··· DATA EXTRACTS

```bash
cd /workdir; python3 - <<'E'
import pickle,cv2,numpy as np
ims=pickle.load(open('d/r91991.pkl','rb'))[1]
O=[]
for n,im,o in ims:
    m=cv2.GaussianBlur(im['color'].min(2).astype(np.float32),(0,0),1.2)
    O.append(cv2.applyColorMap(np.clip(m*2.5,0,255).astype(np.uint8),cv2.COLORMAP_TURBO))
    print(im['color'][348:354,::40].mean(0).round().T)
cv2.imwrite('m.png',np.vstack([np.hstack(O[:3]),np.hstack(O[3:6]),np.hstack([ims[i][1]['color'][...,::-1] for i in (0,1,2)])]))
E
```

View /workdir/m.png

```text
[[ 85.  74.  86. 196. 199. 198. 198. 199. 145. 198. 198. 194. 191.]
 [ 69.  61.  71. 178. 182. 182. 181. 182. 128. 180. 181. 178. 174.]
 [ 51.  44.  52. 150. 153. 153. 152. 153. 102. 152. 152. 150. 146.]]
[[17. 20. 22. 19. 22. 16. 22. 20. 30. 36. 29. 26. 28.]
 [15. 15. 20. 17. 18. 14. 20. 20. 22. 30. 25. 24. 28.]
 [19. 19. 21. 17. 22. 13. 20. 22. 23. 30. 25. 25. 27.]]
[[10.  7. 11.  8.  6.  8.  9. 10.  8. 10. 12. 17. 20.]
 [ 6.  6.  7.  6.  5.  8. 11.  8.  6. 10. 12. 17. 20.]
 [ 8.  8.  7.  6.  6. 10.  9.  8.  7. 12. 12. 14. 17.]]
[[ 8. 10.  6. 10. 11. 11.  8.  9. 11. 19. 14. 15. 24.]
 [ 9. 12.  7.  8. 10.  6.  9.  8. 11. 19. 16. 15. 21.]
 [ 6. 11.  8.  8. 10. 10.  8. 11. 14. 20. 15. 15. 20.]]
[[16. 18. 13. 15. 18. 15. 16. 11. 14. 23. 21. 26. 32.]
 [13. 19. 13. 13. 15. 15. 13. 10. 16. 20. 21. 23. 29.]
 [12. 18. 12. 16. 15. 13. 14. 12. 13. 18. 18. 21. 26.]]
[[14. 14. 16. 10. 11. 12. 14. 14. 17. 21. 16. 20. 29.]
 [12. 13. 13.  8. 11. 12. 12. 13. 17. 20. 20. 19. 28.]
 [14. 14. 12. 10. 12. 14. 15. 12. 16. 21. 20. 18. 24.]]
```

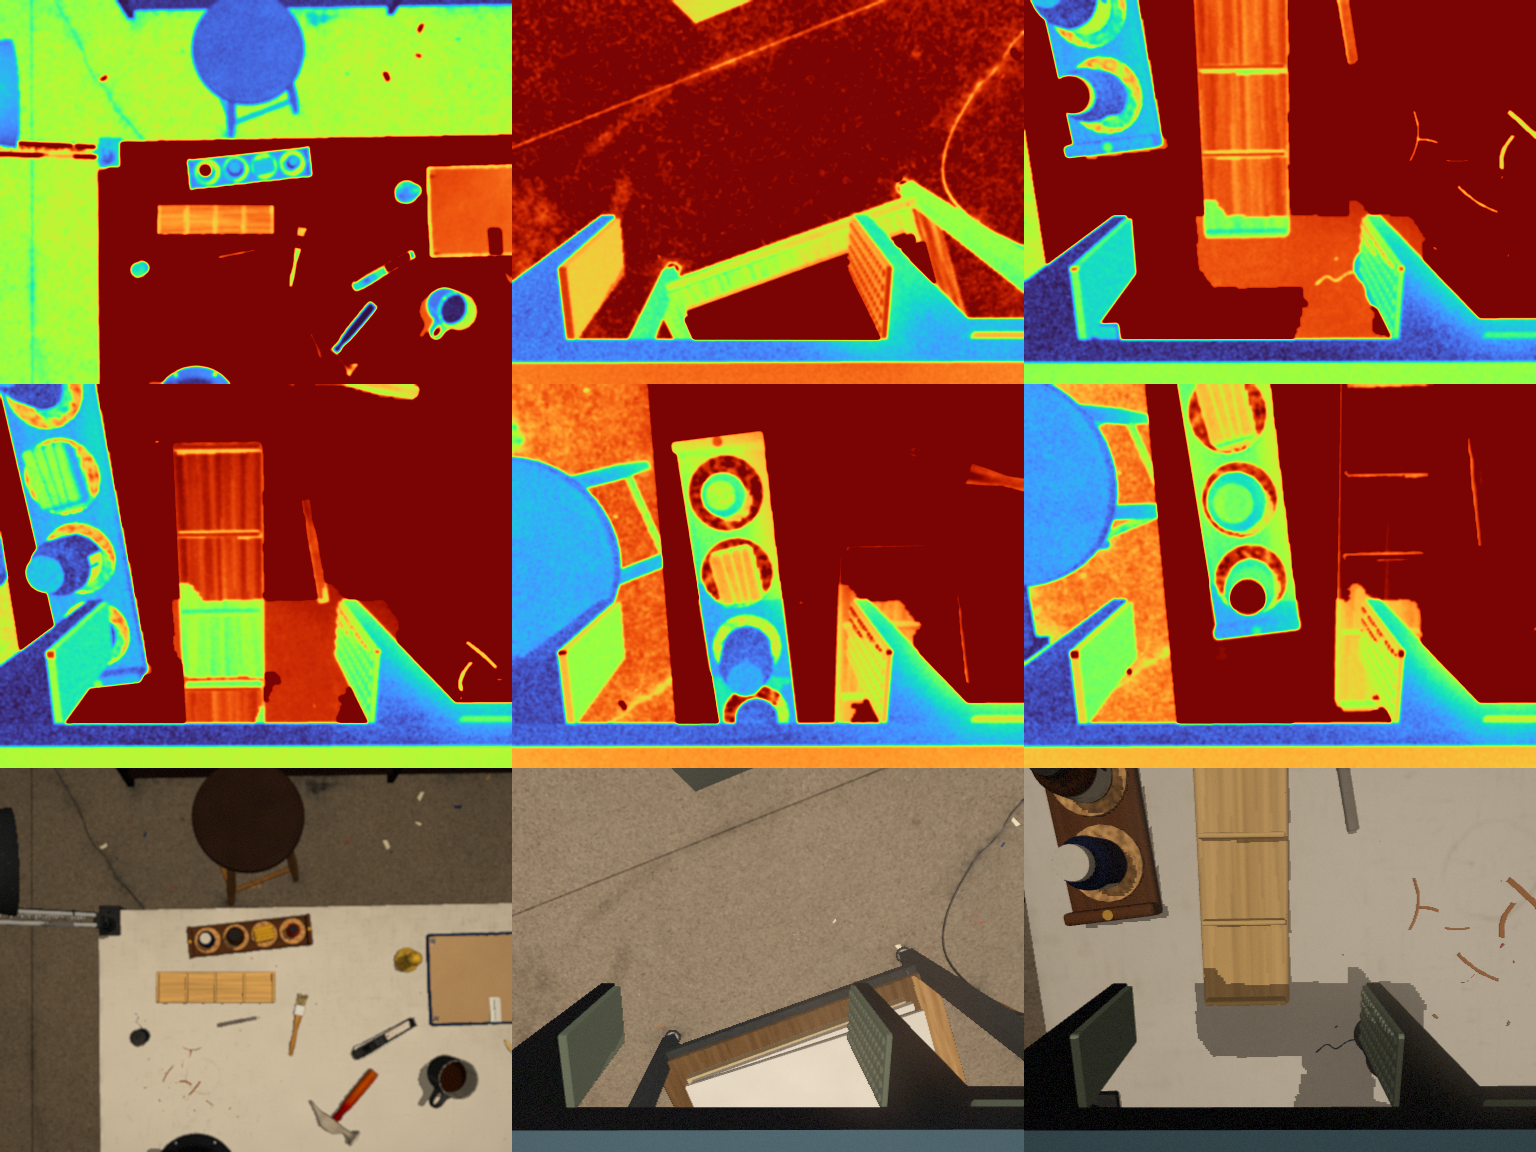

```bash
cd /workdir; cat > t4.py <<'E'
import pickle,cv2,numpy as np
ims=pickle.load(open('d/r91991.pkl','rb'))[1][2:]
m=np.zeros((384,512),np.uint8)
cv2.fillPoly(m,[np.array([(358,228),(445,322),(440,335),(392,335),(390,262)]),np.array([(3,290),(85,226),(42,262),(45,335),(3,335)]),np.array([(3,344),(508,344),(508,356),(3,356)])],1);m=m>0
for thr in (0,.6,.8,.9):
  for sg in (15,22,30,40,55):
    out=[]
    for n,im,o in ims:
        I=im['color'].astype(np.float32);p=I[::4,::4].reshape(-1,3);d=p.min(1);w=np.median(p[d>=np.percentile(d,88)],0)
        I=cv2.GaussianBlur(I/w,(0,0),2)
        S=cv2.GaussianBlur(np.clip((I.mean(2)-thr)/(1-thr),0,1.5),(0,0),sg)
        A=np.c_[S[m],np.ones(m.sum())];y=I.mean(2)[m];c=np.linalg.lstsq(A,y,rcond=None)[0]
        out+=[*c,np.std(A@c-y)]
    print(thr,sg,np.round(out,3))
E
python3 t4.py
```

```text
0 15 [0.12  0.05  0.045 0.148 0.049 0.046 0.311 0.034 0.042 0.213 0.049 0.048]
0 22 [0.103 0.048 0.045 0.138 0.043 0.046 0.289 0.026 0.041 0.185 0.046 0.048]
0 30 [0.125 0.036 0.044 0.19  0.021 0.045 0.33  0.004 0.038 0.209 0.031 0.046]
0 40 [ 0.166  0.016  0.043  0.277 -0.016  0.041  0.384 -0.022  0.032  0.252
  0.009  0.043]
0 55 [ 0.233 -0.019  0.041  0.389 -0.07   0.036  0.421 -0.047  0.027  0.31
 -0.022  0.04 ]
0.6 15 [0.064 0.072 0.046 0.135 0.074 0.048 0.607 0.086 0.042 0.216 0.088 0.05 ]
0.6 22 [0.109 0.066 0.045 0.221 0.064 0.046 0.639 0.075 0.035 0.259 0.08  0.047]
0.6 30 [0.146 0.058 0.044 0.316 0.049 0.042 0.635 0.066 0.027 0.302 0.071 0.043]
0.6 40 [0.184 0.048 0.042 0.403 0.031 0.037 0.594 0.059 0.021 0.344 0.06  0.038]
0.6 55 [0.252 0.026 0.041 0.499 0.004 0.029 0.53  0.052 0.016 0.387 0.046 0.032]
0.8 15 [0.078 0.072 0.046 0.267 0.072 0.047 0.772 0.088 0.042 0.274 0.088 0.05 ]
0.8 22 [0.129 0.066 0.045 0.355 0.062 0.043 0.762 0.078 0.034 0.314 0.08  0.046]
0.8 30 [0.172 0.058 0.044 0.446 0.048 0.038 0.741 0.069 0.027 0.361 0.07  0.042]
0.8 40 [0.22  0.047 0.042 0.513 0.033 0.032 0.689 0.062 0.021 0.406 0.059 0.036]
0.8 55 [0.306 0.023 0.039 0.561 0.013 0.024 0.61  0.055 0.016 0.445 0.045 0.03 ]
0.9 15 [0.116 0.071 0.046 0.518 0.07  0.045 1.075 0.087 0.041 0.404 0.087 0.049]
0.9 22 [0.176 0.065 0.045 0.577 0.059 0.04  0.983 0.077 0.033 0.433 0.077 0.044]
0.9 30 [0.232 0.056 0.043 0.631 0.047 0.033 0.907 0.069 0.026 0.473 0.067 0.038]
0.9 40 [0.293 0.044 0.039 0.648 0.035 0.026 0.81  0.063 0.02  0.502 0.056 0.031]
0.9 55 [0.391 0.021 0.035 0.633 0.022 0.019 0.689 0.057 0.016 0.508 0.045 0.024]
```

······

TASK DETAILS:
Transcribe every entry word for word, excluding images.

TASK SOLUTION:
```bash
cd /workdir; python3 - <<'E'
import pickle,cv2,numpy as np
ims=pickle.load(open('d/r91991.pkl','rb'))[1]
O=[]
for n,im,o in ims:
    m=cv2.GaussianBlur(im['color'].min(2).astype(np.float32),(0,0),1.2)
    O.append(cv2.applyColorMap(np.clip(m*2.5,0,255).astype(np.uint8),cv2.COLORMAP_TURBO))
    print(im['color'][348:354,::40].mean(0).round().T)
cv2.imwrite('m.png',np.vstack([np.hstack(O[:3]),np.hstack(O[3:6]),np.hstack([ims[i][1]['color'][...,::-1] for i in (0,1,2)])]))
E
```

View /workdir/m.png

```text
[[ 85.  74.  86. 196. 199. 198. 198. 199. 145. 198. 198. 194. 191.]
 [ 69.  61.  71. 178. 182. 182. 181. 182. 128. 180. 181. 178. 174.]
 [ 51.  44.  52. 150. 153. 153. 152. 153. 102. 152. 152. 150. 146.]]
[[17. 20. 22. 19. 22. 16. 22. 20. 30. 36. 29. 26. 28.]
 [15. 15. 20. 17. 18. 14. 20. 20. 22. 30. 25. 24. 28.]
 [19. 19. 21. 17. 22. 13. 20. 22. 23. 30. 25. 25. 27.]]
[[10.  7. 11.  8.  6.  8.  9. 10.  8. 10. 12. 17. 20.]
 [ 6.  6.  7.  6.  5.  8. 11.  8.  6. 10. 12. 17. 20.]
 [ 8.  8.  7.  6.  6. 10.  9.  8.  7. 12. 12. 14. 17.]]
[[ 8. 10.  6. 10. 11. 11.  8.  9. 11. 19. 14. 15. 24.]
 [ 9. 12.  7.  8. 10.  6.  9.  8. 11. 19. 16. 15. 21.]
 [ 6. 11.  8.  8. 10. 10.  8. 11. 14. 20. 15. 15. 20.]]
[[16. 18. 13. 15. 18. 15. 16. 11. 14. 23. 21. 26. 32.]
 [13. 19. 13. 13. 15. 15. 13. 10. 16. 20. 21. 23. 29.]
 [12. 18. 12. 16. 15. 13. 14. 12. 13. 18. 18. 21. 26.]]
[[14. 14. 16. 10. 11. 12. 14. 14. 17. 21. 16. 20. 29.]
 [12. 13. 13.  8. 11. 12. 12. 13. 17. 20. 20. 19. 28.]
 [14. 14. 12. 10. 12. 14. 15. 12. 16. 21. 20. 18. 24.]]
```


```bash
cd /workdir; cat > t4.py <<'E'
import pickle,cv2,numpy as np
ims=pickle.load(open('d/r91991.pkl','rb'))[1][2:]
m=np.zeros((384,512),np.uint8)
cv2.fillPoly(m,[np.array([(358,228),(445,322),(440,335),(392,335),(390,262)]),np.array([(3,290),(85,226),(42,262),(45,335),(3,335)]),np.array([(3,344),(508,344),(508,356),(3,356)])],1);m=m>0
for thr in (0,.6,.8,.9):
  for sg in (15,22,30,40,55):
    out=[]
    for n,im,o in ims:
        I=im['color'].astype(np.float32);p=I[::4,::4].reshape(-1,3);d=p.min(1);w=np.median(p[d>=np.percentile(d,88)],0)
        I=cv2.GaussianBlur(I/w,(0,0),2)
        S=cv2.GaussianBlur(np.clip((I.mean(2)-thr)/(1-thr),0,1.5),(0,0),sg)
        A=np.c_[S[m],np.ones(m.sum())];y=I.mean(2)[m];c=np.linalg.lstsq(A,y,rcond=None)[0]
        out+=[*c,np.std(A@c-y)]
    print(thr,sg,np.round(out,3))
E
python3 t4.py
```

```text
0 15 [0.12  0.05  0.045 0.148 0.049 0.046 0.311 0.034 0.042 0.213 0.049 0.048]
0 22 [0.103 0.048 0.045 0.138 0.043 0.046 0.289 0.026 0.041 0.185 0.046 0.048]
0 30 [0.125 0.036 0.044 0.19  0.021 0.045 0.33  0.004 0.038 0.209 0.031 0.046]
0 40 [ 0.166  0.016  0.043  0.277 -0.016  0.041  0.384 -0.022  0.032  0.252
  0.009  0.043]
0 55 [ 0.233 -0.019  0.041  0.389 -0.07   0.036  0.421 -0.047  0.027  0.31
 -0.022  0.04 ]
0.6 15 [0.064 0.072 0.046 0.135 0.074 0.048 0.607 0.086 0.042 0.216 0.088 0.05 ]
0.6 22 [0.109 0.066 0.045 0.221 0.064 0.046 0.639 0.075 0.035 0.259 0.08  0.047]
0.6 30 [0.146 0.058 0.044 0.316 0.049 0.042 0.635 0.066 0.027 0.302 0.071 0.043]
0.6 40 [0.184 0.048 0.042 0.403 0.031 0.037 0.594 0.059 0.021 0.344 0.06  0.038]
0.6 55 [0.252 0.026 0.041 0.499 0.004 0.029 0.53  0.052 0.016 0.387 0.046 0.032]
0.8 15 [0.078 0.072 0.046 0.267 0.072 0.047 0.772 0.088 0.042 0.274 0.088 0.05 ]
0.8 22 [0.129 0.066 0.045 0.355 0.062 0.043 0.762 0.078 0.034 0.314 0.08  0.046]
0.8 30 [0.172 0.058 0.044 0.446 0.048 0.038 0.741 0.069 0.027 0.361 0.07  0.042]
0.8 40 [0.22  0.047 0.042 0.513 0.033 0.032 0.689 0.062 0.021 0.406 0.059 0.036]
0.8 55 [0.306 0.023 0.039 0.561 0.013 0.024 0.61  0.055 0.016 0.445 0.045 0.03 ]
0.9 15 [0.116 0.071 0.046 0.518 0.07  0.045 1.075 0.087 0.041 0.404 0.087 0.049]
0.9 22 [0.176 0.065 0.045 0.577 0.059 0.04  0.983 0.077 0.033 0.433 0.077 0.044]
0.9 30 [0.232 0.056 0.043 0.631 0.047 0.033 0.907 0.069 0.026 0.473 0.067 0.038]
0.9 40 [0.293 0.044 0.039 0.648 0.035 0.026 0.81  0.063 0.02  0.502 0.056 0.031]
0.9 55 [0.391 0.021 0.035 0.633 0.022 0.019 0.689 0.057 0.016 0.508 0.045 0.024]
```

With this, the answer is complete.